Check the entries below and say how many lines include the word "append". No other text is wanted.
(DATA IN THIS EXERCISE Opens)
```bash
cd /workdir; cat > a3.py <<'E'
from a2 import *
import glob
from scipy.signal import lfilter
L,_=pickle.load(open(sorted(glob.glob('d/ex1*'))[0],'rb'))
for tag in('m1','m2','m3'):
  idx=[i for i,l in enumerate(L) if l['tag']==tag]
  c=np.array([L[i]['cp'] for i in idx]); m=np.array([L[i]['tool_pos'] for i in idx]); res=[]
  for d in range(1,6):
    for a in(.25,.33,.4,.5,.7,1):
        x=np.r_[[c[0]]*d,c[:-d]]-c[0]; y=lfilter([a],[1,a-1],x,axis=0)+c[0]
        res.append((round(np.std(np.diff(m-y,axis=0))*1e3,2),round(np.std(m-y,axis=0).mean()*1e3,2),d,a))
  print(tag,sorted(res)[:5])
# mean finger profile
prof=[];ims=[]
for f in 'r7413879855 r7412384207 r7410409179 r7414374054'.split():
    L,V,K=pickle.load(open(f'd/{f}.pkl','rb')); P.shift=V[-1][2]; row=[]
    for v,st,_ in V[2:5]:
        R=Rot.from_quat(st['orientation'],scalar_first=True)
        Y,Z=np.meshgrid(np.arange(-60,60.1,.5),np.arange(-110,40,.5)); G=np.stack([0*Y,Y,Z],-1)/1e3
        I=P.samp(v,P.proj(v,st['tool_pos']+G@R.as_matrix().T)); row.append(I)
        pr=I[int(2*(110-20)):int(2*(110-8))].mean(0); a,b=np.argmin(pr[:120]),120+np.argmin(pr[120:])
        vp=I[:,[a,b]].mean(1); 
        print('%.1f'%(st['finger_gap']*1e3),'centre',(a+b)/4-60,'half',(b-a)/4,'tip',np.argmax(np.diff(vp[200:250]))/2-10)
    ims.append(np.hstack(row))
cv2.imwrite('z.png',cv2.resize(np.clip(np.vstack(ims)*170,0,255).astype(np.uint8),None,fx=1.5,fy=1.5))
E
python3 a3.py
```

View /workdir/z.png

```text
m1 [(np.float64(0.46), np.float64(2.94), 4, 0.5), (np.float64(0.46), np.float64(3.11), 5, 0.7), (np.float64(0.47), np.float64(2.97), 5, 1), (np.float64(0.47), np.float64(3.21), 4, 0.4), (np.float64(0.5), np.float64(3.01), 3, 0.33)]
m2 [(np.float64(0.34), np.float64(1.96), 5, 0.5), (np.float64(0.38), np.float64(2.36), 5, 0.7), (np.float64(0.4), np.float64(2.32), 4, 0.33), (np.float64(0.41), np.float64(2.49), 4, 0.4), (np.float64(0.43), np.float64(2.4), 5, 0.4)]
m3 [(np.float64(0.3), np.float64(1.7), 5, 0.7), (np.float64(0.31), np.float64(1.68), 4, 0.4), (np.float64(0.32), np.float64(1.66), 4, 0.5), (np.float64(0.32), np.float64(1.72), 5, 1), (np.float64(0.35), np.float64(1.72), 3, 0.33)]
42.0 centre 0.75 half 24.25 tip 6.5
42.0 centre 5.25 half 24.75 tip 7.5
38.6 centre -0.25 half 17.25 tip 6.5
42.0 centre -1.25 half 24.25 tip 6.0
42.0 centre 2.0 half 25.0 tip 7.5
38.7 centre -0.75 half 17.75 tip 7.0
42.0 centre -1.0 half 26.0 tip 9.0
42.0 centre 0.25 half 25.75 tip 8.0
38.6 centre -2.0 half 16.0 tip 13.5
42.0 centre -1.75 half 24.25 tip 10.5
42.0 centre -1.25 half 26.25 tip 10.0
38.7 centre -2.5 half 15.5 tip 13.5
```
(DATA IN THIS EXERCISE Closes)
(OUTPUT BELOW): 3